Faraday Institution improves battery resource recovery
Researchers working on the UK Faraday Institution project on the recycling of lithium-ion batteries (ReLiB) at the Universities of Leicester and Birmingham have solved a critical challenge in the recovery of materials used in EV batteries at the end of their life.
The new method enables better re-use of the materials in the manufacture of new batteries. It uses ultrasonic waves to separate out valuable material from the electrodes, which is 100 times quicker, greener and leads to higher purity of recovered materials relative to current separation methods, according to the researchers. Specifically, the process uses an ultrasonic delamination technique that blasts the active materials from the electrodes leaving virgin aluminium or copper. This process proved highly effective in removing graphite and lithium nickel manganese cobalt oxides, commonly known as NMC.

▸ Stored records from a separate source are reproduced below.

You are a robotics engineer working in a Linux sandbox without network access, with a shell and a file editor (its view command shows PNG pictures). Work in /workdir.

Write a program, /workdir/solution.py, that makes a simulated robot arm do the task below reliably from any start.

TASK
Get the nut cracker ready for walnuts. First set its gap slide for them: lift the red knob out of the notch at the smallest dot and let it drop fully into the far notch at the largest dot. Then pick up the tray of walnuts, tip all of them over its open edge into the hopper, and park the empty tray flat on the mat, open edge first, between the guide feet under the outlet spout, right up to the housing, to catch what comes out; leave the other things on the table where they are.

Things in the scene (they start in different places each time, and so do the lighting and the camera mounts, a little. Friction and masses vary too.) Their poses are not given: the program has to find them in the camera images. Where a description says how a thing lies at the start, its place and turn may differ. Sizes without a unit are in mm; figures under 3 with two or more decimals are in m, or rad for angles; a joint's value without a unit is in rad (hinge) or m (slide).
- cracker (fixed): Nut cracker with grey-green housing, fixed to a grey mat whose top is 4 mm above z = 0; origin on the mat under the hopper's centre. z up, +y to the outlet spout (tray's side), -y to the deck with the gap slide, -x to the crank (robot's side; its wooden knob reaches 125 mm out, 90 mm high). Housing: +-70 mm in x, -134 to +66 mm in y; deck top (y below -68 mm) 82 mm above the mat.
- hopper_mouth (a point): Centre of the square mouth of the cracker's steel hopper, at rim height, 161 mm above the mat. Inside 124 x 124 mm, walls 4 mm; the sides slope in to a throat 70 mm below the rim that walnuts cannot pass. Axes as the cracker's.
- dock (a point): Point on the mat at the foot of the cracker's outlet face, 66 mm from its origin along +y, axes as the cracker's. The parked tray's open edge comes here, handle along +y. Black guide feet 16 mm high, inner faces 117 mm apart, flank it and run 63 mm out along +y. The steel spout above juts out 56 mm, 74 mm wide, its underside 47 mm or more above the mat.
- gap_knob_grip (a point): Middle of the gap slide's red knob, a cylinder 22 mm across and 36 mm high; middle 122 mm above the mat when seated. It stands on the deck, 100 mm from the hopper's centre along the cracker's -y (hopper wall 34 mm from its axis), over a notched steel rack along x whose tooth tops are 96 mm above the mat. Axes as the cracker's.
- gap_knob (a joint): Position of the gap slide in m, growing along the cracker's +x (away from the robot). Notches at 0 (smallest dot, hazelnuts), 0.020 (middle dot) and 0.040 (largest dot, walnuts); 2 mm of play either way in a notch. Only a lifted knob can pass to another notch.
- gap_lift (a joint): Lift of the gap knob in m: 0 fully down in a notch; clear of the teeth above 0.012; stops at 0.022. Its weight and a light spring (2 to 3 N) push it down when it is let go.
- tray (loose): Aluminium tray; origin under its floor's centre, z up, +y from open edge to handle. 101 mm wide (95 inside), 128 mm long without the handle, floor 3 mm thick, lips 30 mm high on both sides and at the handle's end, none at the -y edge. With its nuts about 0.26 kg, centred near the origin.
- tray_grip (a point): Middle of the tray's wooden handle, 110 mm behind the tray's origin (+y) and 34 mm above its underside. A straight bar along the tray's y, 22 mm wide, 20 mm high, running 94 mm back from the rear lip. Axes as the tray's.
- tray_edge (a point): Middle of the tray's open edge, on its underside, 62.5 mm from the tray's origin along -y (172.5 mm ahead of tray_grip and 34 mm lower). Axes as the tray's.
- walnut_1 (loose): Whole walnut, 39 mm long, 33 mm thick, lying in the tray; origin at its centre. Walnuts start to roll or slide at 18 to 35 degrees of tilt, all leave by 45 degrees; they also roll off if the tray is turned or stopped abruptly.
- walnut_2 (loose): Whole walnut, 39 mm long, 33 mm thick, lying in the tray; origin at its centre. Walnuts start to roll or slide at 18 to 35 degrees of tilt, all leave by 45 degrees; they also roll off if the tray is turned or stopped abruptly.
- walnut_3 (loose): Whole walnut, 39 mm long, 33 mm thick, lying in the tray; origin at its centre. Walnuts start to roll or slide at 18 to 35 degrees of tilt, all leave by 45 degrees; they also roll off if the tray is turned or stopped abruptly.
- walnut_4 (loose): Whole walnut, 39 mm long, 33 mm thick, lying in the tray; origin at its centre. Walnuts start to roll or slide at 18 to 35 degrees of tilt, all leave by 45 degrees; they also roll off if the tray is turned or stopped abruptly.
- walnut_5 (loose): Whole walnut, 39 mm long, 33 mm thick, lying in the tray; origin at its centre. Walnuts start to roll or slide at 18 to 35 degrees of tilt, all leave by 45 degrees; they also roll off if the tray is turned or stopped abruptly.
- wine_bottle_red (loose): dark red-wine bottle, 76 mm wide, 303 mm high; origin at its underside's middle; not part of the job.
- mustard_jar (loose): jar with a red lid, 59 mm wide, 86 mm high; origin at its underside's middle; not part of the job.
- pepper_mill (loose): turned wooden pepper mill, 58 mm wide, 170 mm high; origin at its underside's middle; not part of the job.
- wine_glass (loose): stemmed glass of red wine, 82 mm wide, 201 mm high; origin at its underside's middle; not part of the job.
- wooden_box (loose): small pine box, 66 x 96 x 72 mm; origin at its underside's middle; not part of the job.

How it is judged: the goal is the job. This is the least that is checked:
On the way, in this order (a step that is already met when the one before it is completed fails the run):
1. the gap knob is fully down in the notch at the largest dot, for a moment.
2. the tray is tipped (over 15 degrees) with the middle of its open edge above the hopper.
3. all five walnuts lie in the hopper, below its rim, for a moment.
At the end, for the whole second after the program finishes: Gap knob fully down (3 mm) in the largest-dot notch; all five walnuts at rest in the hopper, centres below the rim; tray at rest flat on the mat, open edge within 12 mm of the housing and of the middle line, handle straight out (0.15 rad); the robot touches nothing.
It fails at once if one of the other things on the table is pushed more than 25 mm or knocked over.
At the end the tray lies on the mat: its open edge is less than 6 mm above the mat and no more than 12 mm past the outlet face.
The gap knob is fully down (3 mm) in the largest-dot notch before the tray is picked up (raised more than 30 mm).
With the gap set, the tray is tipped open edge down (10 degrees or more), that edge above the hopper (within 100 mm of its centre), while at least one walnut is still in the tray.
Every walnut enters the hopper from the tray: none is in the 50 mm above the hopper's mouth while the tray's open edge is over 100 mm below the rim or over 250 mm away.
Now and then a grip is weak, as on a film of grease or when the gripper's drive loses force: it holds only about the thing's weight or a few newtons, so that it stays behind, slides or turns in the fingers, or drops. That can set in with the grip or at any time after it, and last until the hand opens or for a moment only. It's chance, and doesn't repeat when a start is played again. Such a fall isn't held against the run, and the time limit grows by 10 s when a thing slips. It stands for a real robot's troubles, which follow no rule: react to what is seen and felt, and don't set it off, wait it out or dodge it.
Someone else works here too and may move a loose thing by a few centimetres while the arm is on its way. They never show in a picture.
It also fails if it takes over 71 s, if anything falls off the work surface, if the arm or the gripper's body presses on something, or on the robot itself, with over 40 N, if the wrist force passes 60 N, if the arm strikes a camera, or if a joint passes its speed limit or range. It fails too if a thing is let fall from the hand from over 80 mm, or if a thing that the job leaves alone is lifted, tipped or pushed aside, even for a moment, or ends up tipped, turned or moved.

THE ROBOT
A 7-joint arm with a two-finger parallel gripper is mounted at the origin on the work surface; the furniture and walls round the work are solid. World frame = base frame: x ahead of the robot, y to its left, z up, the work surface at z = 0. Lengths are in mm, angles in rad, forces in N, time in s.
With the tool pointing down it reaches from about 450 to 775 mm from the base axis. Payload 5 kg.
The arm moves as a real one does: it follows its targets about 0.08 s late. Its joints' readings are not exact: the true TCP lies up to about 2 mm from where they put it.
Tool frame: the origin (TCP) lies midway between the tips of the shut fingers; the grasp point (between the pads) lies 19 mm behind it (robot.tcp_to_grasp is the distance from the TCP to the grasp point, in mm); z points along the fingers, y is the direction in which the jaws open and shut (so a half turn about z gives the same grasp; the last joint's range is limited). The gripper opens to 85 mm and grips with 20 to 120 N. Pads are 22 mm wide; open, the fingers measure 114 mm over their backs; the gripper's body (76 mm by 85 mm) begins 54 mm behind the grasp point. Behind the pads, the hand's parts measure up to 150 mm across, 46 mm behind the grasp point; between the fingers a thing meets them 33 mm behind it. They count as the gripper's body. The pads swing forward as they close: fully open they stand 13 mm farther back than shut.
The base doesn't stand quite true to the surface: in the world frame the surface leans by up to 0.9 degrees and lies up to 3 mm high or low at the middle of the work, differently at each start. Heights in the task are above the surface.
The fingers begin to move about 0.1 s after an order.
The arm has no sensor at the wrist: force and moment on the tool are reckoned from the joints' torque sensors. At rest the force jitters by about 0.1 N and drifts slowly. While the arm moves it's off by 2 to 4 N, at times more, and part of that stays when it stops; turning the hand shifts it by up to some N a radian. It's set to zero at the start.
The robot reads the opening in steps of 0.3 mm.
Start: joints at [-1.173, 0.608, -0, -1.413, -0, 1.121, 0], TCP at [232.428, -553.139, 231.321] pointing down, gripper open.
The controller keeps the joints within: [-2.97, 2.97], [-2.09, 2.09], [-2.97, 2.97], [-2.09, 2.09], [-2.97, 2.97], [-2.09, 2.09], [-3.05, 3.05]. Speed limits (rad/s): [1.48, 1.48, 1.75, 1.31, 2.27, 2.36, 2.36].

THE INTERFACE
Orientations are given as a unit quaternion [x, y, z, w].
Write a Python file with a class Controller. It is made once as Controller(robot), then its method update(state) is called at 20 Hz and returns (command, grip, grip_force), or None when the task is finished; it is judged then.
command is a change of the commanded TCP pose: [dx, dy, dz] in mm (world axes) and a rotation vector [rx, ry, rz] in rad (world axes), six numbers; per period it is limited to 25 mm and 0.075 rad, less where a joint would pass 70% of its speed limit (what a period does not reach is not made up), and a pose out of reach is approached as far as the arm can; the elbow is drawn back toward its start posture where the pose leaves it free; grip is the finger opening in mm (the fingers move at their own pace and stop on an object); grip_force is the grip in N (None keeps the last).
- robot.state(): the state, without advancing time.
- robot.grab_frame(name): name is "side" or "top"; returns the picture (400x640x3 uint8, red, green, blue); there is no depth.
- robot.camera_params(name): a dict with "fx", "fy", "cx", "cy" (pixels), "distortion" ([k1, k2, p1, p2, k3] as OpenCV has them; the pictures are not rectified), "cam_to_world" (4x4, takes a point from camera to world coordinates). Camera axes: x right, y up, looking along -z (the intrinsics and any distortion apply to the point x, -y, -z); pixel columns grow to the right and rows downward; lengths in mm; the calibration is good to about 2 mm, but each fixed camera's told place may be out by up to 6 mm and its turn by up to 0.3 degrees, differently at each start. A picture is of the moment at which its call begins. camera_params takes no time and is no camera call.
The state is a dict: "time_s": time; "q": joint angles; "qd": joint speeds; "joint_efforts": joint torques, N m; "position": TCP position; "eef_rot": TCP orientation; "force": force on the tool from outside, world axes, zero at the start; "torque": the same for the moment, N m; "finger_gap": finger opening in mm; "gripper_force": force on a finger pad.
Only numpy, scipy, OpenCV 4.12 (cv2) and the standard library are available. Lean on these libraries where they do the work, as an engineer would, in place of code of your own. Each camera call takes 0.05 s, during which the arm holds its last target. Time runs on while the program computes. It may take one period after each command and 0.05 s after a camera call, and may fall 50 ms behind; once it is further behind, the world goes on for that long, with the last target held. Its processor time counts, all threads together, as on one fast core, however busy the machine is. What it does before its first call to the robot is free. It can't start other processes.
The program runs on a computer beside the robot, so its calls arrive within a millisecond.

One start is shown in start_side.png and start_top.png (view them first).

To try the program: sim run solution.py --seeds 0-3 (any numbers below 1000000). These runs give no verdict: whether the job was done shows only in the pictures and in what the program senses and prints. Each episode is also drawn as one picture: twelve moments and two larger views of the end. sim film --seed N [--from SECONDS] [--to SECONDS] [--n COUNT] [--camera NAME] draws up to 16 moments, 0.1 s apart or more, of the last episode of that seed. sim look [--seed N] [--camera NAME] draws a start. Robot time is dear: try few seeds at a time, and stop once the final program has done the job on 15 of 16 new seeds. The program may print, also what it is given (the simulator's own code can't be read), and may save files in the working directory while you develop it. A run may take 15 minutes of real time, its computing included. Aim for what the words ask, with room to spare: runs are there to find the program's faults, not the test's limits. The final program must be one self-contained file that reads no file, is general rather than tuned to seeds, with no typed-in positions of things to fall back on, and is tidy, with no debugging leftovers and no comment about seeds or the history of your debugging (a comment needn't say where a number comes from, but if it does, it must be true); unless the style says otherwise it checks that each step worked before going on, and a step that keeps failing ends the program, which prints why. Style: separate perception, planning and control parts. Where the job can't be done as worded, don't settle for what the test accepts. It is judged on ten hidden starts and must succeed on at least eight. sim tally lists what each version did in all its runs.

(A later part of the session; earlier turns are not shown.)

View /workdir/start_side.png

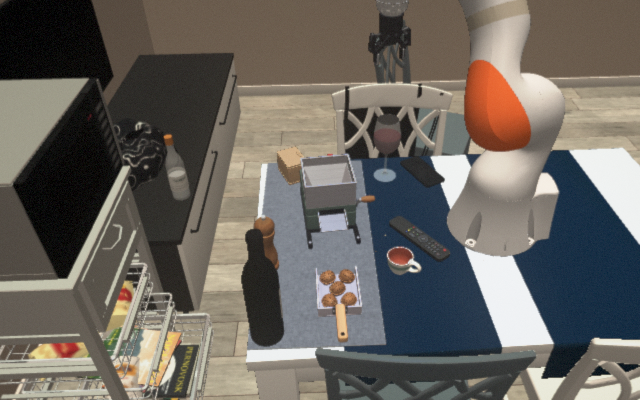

“For the full value of battery technologies to be captured for the UK, we must focus on the entire life cycle — from the mining of critical materials to battery manufacture to recycling — to create a circular economy that is both sustainable for the planet and profitable for industry,” said Professor Pam Thomas, CEO of The Faraday Institution. He also added: “This effort to deliver commercial, societal and environment impact for the UK is showing great promise. It is imperative that academia, industry and government redouble their efforts to develop the technological, economic and legal infrastructure that would allow a UK EV battery recycling industry to become established to realise the full benefits of a decarbonised transport sector.”
“This novel technique works in the same way as a dentist’s ultrasonic descaler, breaking the adhesive bonds between the coating layer and the substrate,” added Professor Andrew Abbott at the University of Leicester who lead the research team. “It is likely that the initial use of the technology will use production scrap from battery manufacturing facilities as the feedstock and feed recycled material straight back into the battery production line, possibly at the same site. This could be a real step change in battery recycling.”
This recycling innovation did not come by accident, however, as the Faraday Institution invested £42 million in battery technology in 2018 and another £22 million in battery research earlier this year. That the results The research has been published in Green Chemistry and the team have applied for a patent for the technique.